Seattle Sun Newspaper - Vol. 8, Issue 3, March 2004

Copyright 2004 Seattle Sun. Please feel free to use the article below in your research. Be sure to cite the Seattle Sun as your source.

POLITICALLY SPEAKING:

Regulatory reform may be antidote

for hard times

By JAMES BUSH

In a financial sense, Seattle City officials can identify with a struggling, recent college graduate with a low-paying McJob, too much credit card debt, and an Alaskan Way Viaduct threatening to collapse.

OK, most 20-somethings can't afford a viaduct of their own. Let's substitute a blown engine on a car that's two years away from being paid off. The City's reserve funds, its version of a savings account, have been depleted by a string of bad budget years. Aid from the state and federal governments (the City's version of a loan from Mom and Dad) seems unlikely.

Well, at least cities don't have student loans to pay off.

A recent financial analysis of Seattle's tax and revenue prospects show that the City's expenses are climbing faster than its projected revenues and that Councilmanic debt (City government's credit card) has quadrupled in the past decade. Eugene Wasserman, executive director of the Neighborhood Business Council, gave us the Cliffs Notes version: "They're out of money. Period. Forever."

Even under the report's "optimistic scenario" (with City government revenues growing 3.1 percent annually and costs growing at about 3.5 percent), Mayor Greg Nickels and the City Council will have to cut about $26 million from the budget each year over the next decade just to maintain the existing service level.

Which makes it hard to fathom how massive subsidies for South Lake Union biotechnology expansion can still be on the mayor's agenda. University District activist John Fox has discovered City documents outlining a plan to divert money from the proposed regional transportation ballot issue to fund the realignment of South Lake Union streets.

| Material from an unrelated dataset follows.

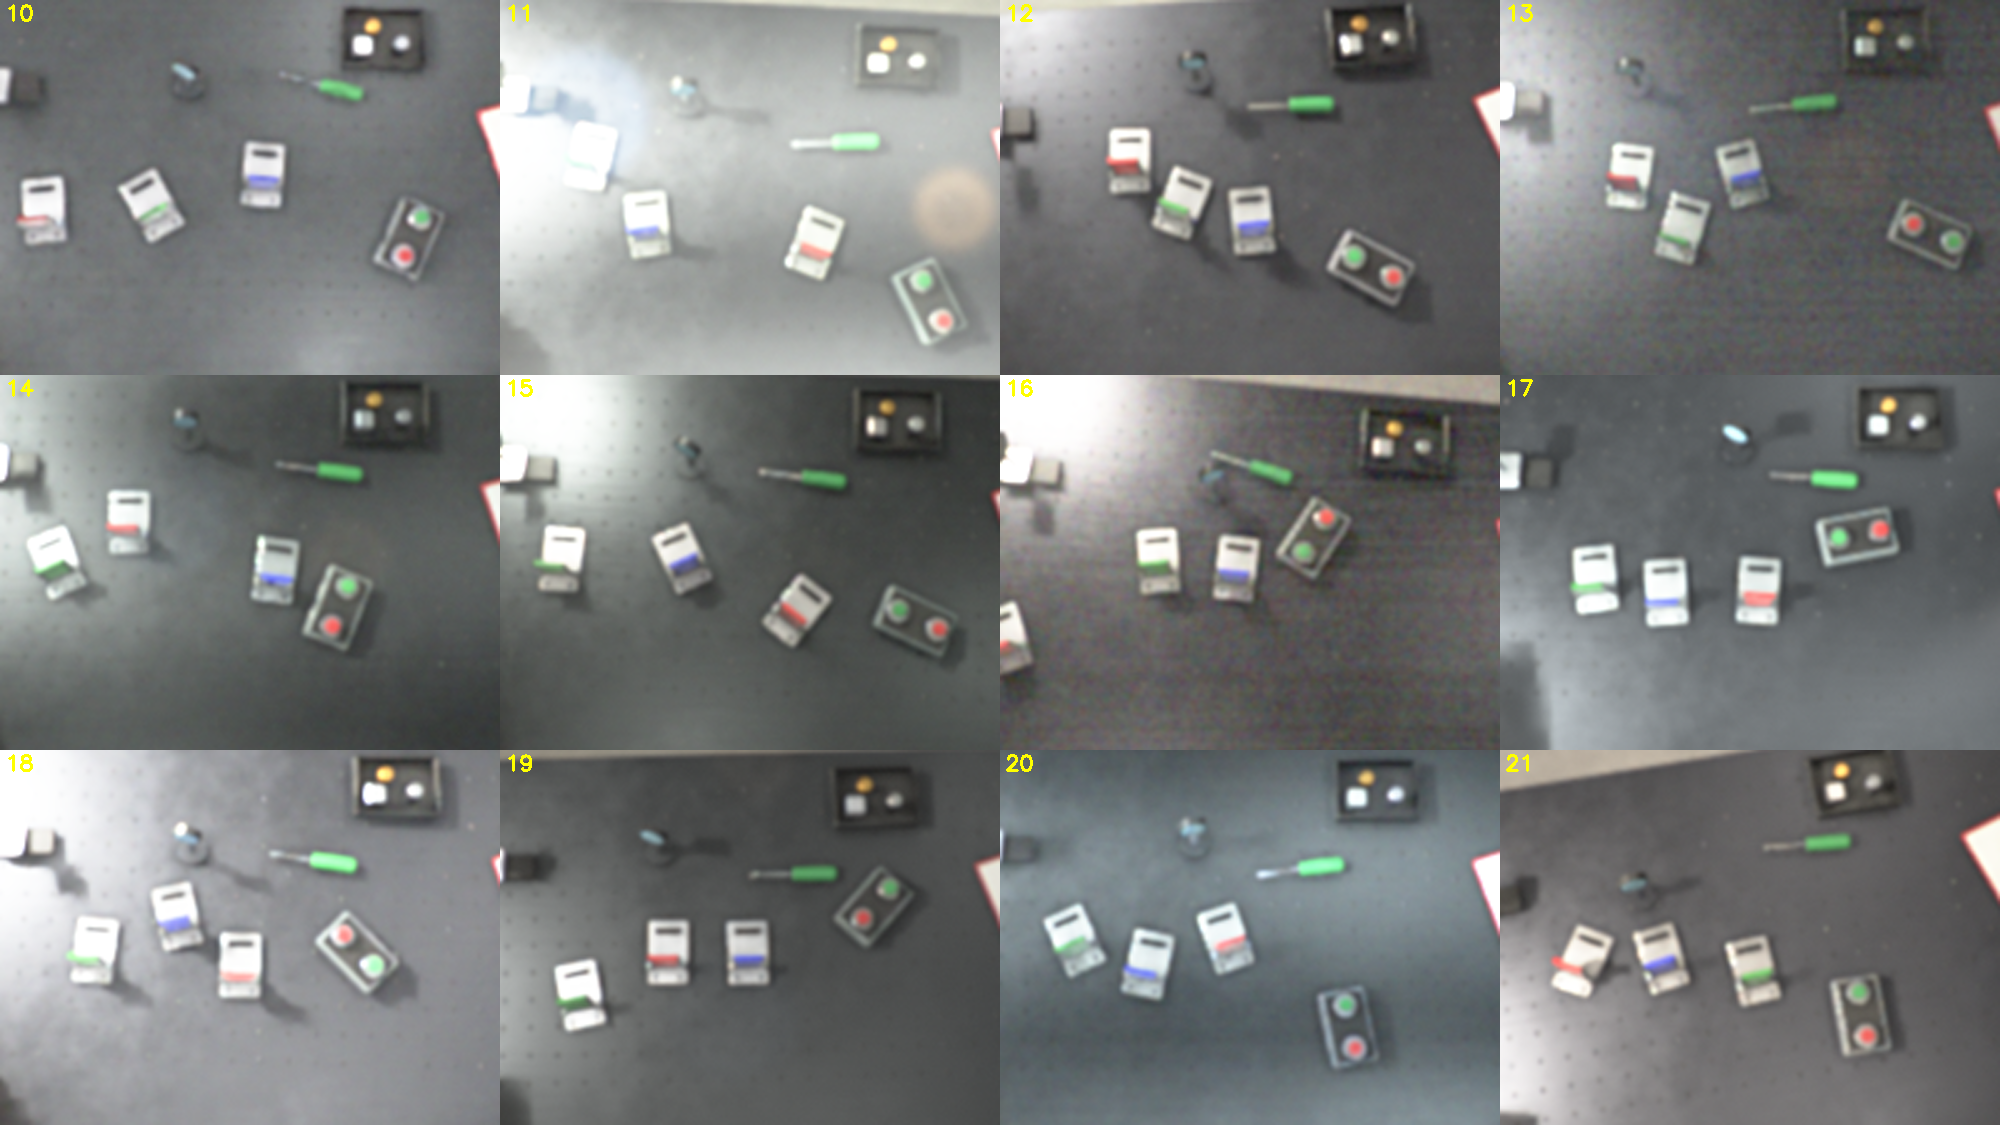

Touted as a plan to solve the so-called "Mercer Mess," the street fix actually has no regional transportation benefits; it's more of a massive traffic-calming project which would boost the property values of the mayor's biotech buddies (including billionaire Paul Allen). Shiftier still, the money would be disguised as viaduct replacement funding by renaming the project the "Viaduct Northern Portal." With the earthquake-damaged structure leaning more by the day and the mayor begging the feds for a billion in immediate aid, it's an unforgivable handout.

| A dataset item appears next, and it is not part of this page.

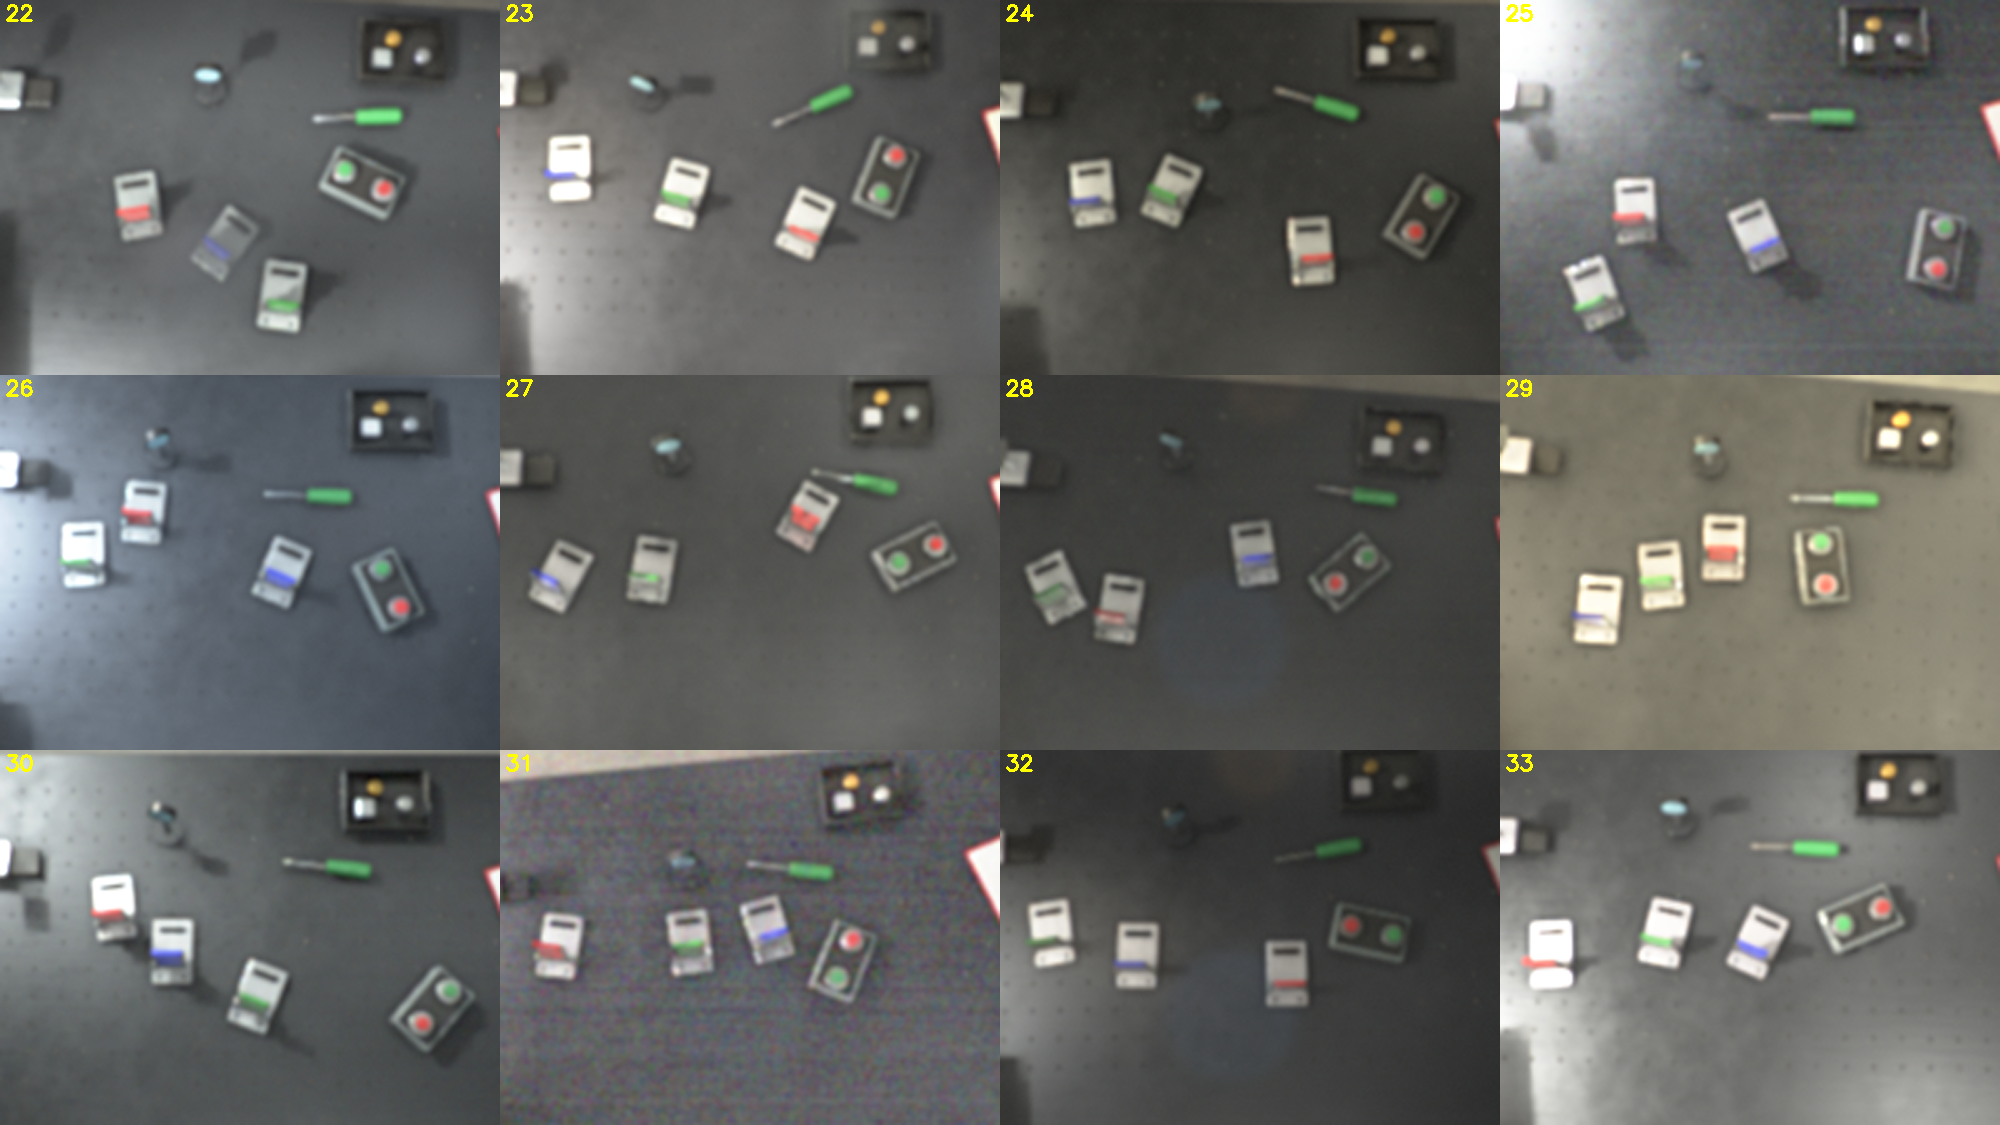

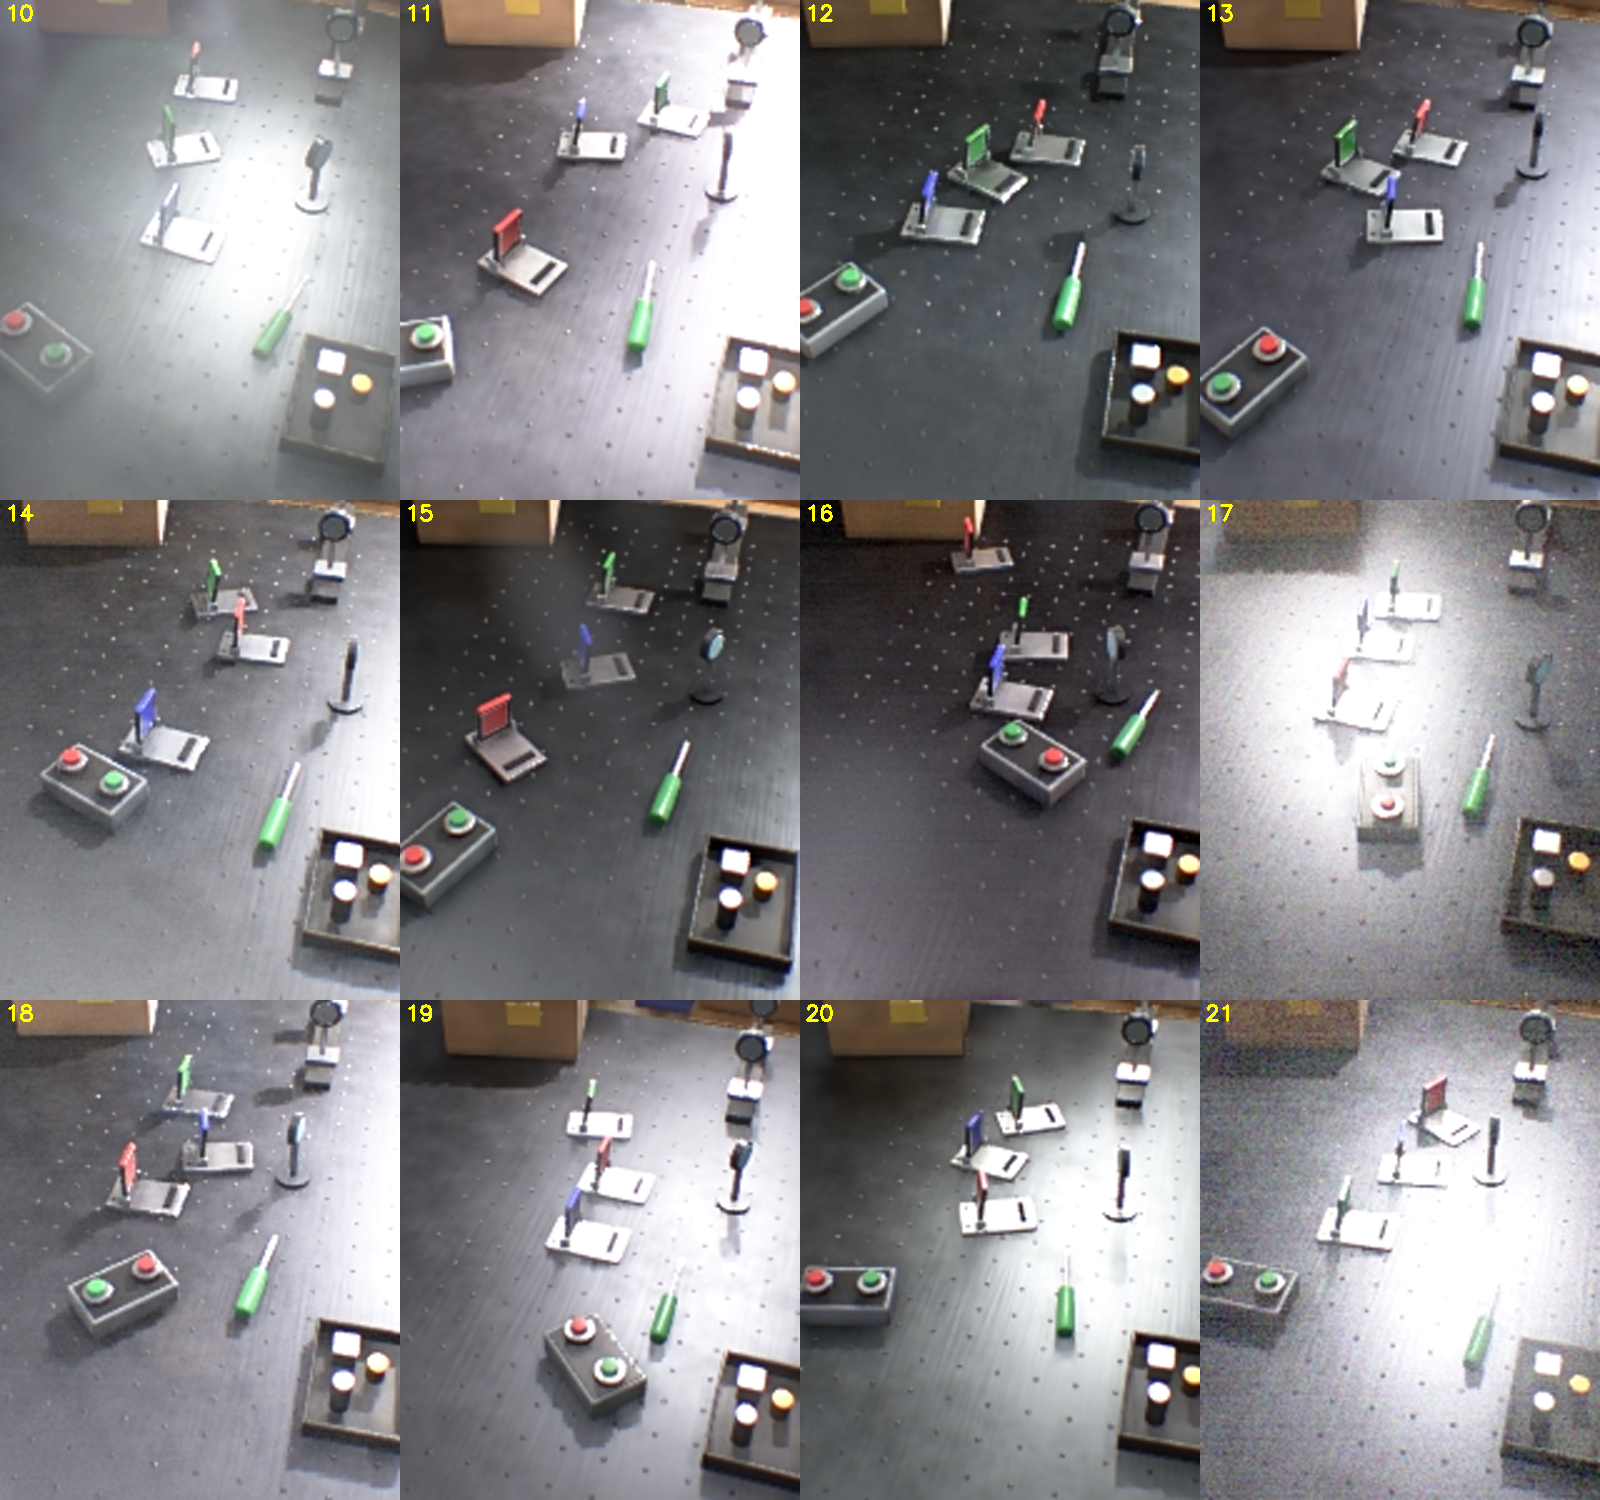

Nickels needs to realize that his much-touted economic agenda has succeeded so far because he's chosen first steps that don't cost anything. Dropping the University District Lease Lid? Free. Giving the biotechies two extra floors per building? Free. Cutting a deal at Northgate? Priceless, but still a regulatory fix.

Fooling with viaduct funding or financing a completely unnecessary South Lake Union streetcar just won't fly at a time when the Neighborhood Matching Fund doesn't have enough money to write checks.

Even the mayor's efforts to resurrect the City's tax-exemption program for multi-family housing seem a bit suspect in this economic climate. The program, which ran from 1999 to 2002, exempted real estate developers from property taxes on their building's value for its first 10 years in operation. Created as a tool to spur development in a few economically struggling neighborhoods, the mayor wants to extend the tax break to new development in the Northgate area, the U-District, and even rapidly growing South Lake Union area.

Not so fast, says City Council member Nick Licata, who proposes keeping Northgate on the list, but spiking the program in the mayor's other two Economic Development Priority Areas. Even though a portion of the apartments created are required to be "affordable," we're talking $905-a-month studios and $1,125-a-month two-bedroom units. "I'm not going to include areas that are exceeding their (comprehensive plan housing) goals and are not economically distressed," says Licata, who expects a tough battle with the mayor over this issue.

If Nickels is smart, he'll sit out that fight. The mayor is scrambling around trying to get things done in tough times, and people appreciate that. They don't appreciate it when it seems his goal seems to be to further enrich folks like Allen, Microsoft co-founder and Mercer Island billionaire.

Nickels may be on the right track with his latest University District housing proposals. His suggestion to boost allowed building heights on "The Ave." (a.k.a. University Way NE) from 65 feet to 85 feet will probably prove a non-starter (it was specifically considered and rejected during the neighborhood planning process). But, his proposals to lower parking requirements and eliminate the rule that apartment structures built on commercially zoned properties include first-floor commercial space might be applicable in other development-starved neighborhoods.

Likewise, the business community probably has any number of City regulations they'd like to see eliminated. As long as they don't constitute tax breaks, they're at least worth a look.

Regulatory reform, not handouts, should be the rule of the day for the City's economic recovery efforts. Remember, the best things in life are free.